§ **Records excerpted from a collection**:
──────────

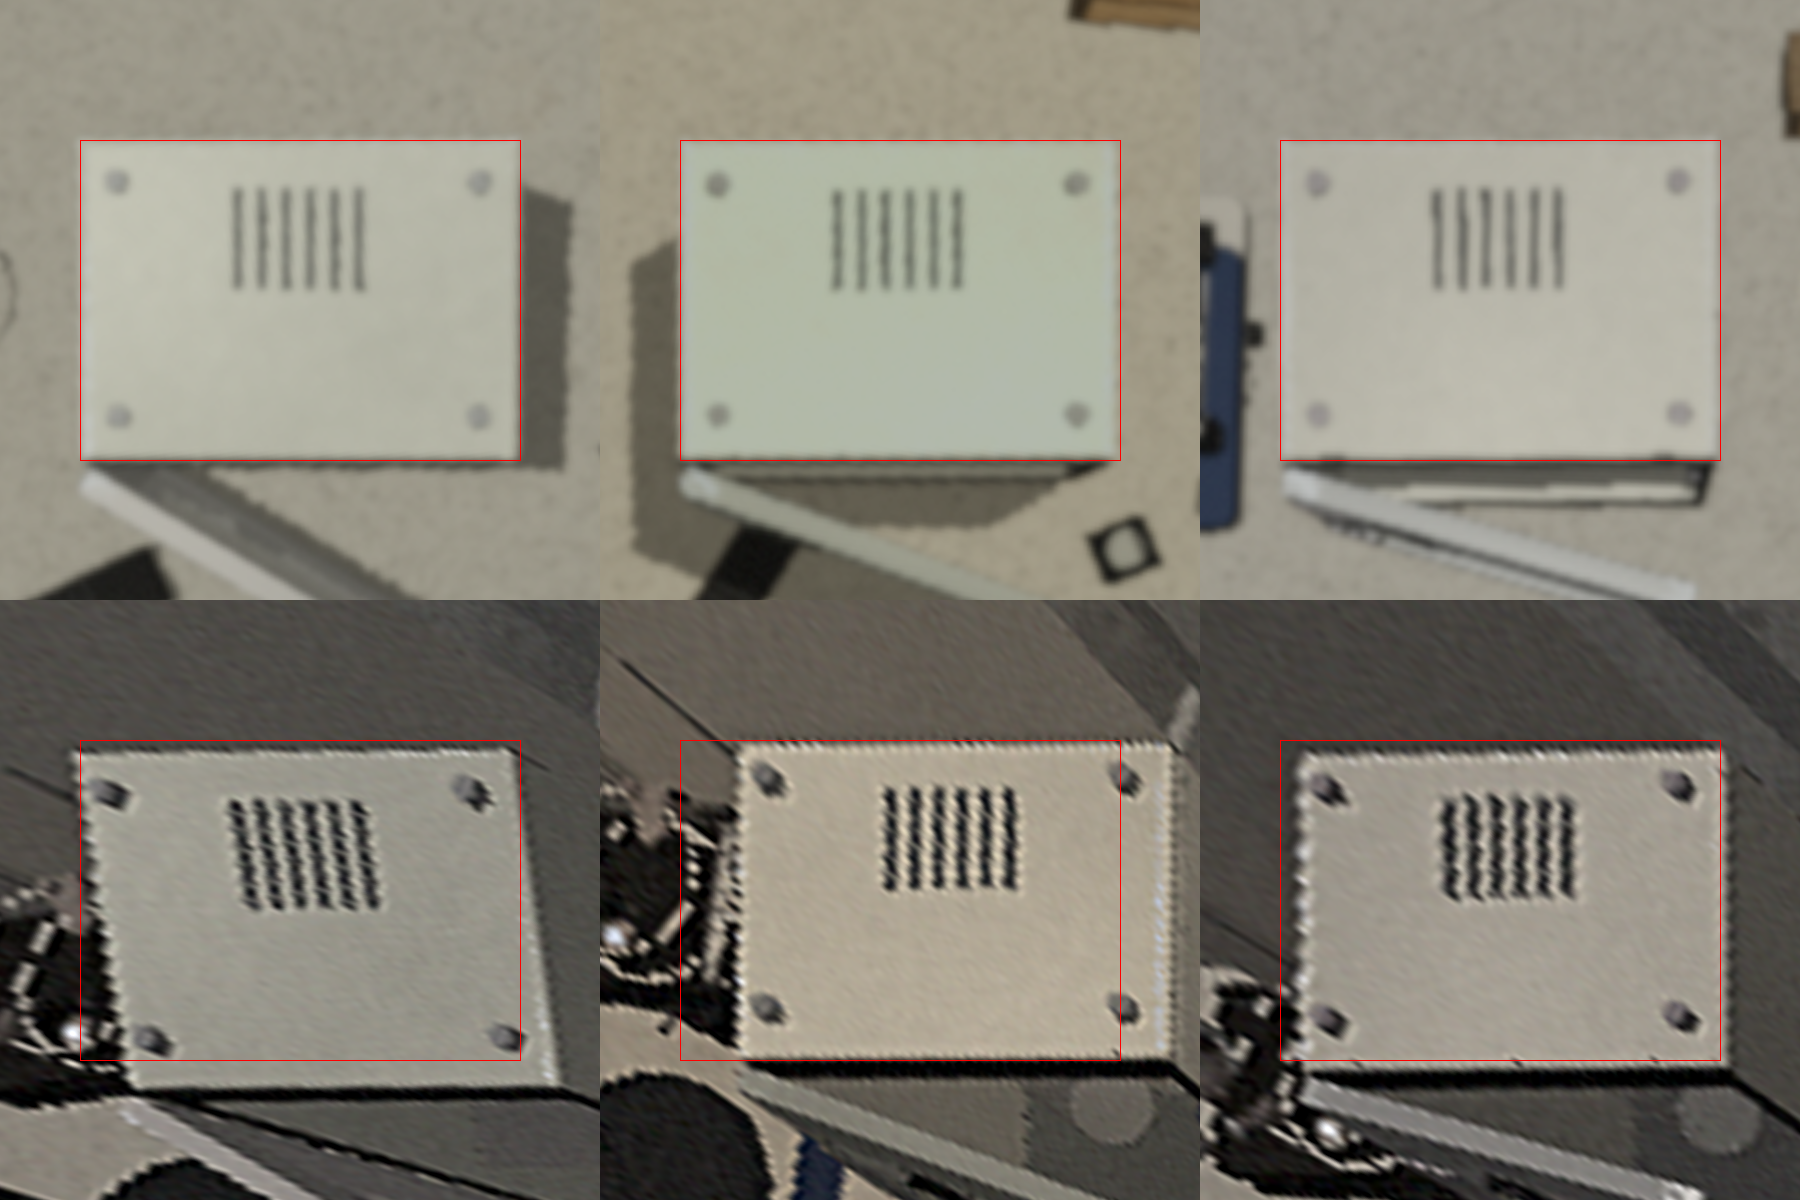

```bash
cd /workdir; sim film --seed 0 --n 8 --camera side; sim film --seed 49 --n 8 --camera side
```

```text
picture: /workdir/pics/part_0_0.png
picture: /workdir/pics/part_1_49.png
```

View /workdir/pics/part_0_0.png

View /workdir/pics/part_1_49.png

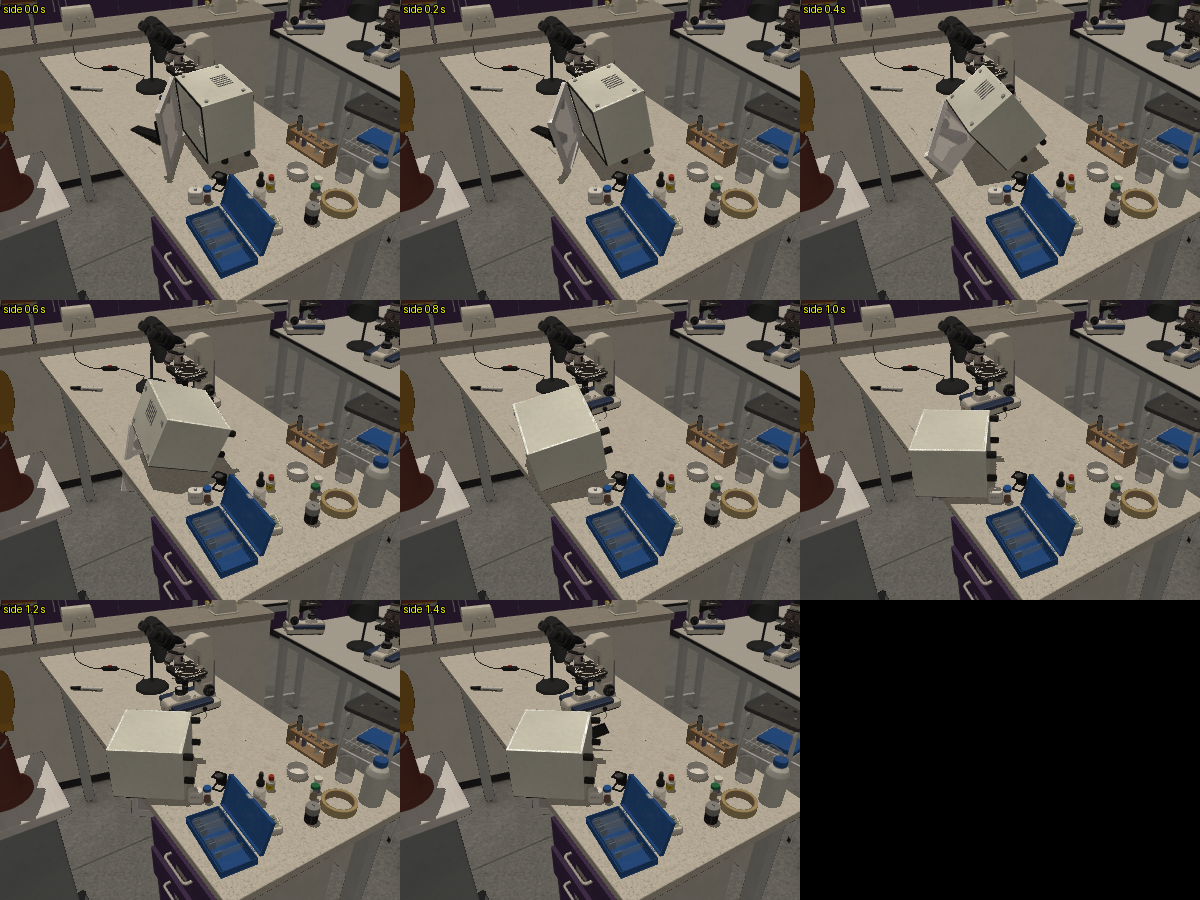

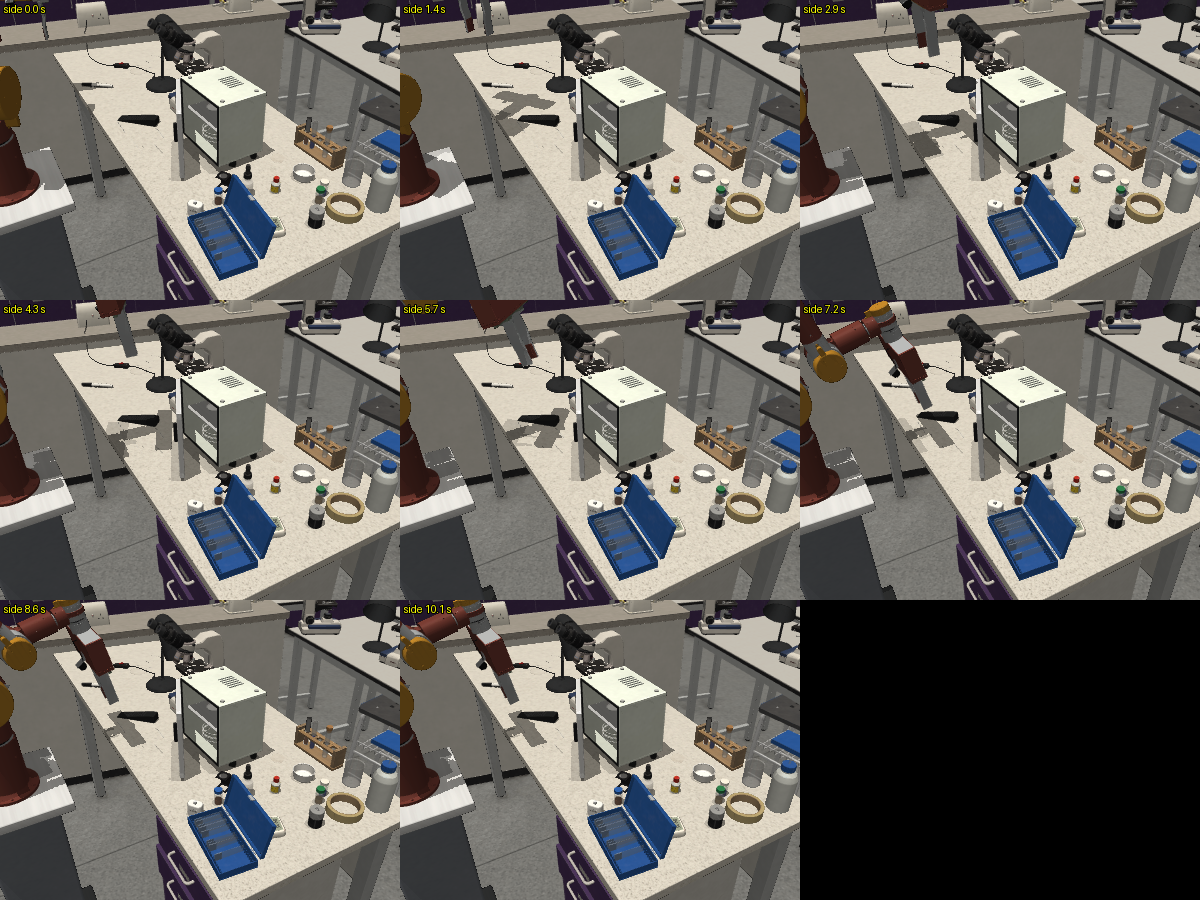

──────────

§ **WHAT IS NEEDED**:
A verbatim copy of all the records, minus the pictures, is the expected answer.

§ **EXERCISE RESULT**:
```bash
cd /workdir; sim film --seed 0 --n 8 --camera side; sim film --seed 49 --n 8 --camera side
```

```text
picture: /workdir/pics/part_0_0.png
picture: /workdir/pics/part_1_49.png
```

View /workdir/pics/part_0_0.png

View /workdir/pics/part_1_49.png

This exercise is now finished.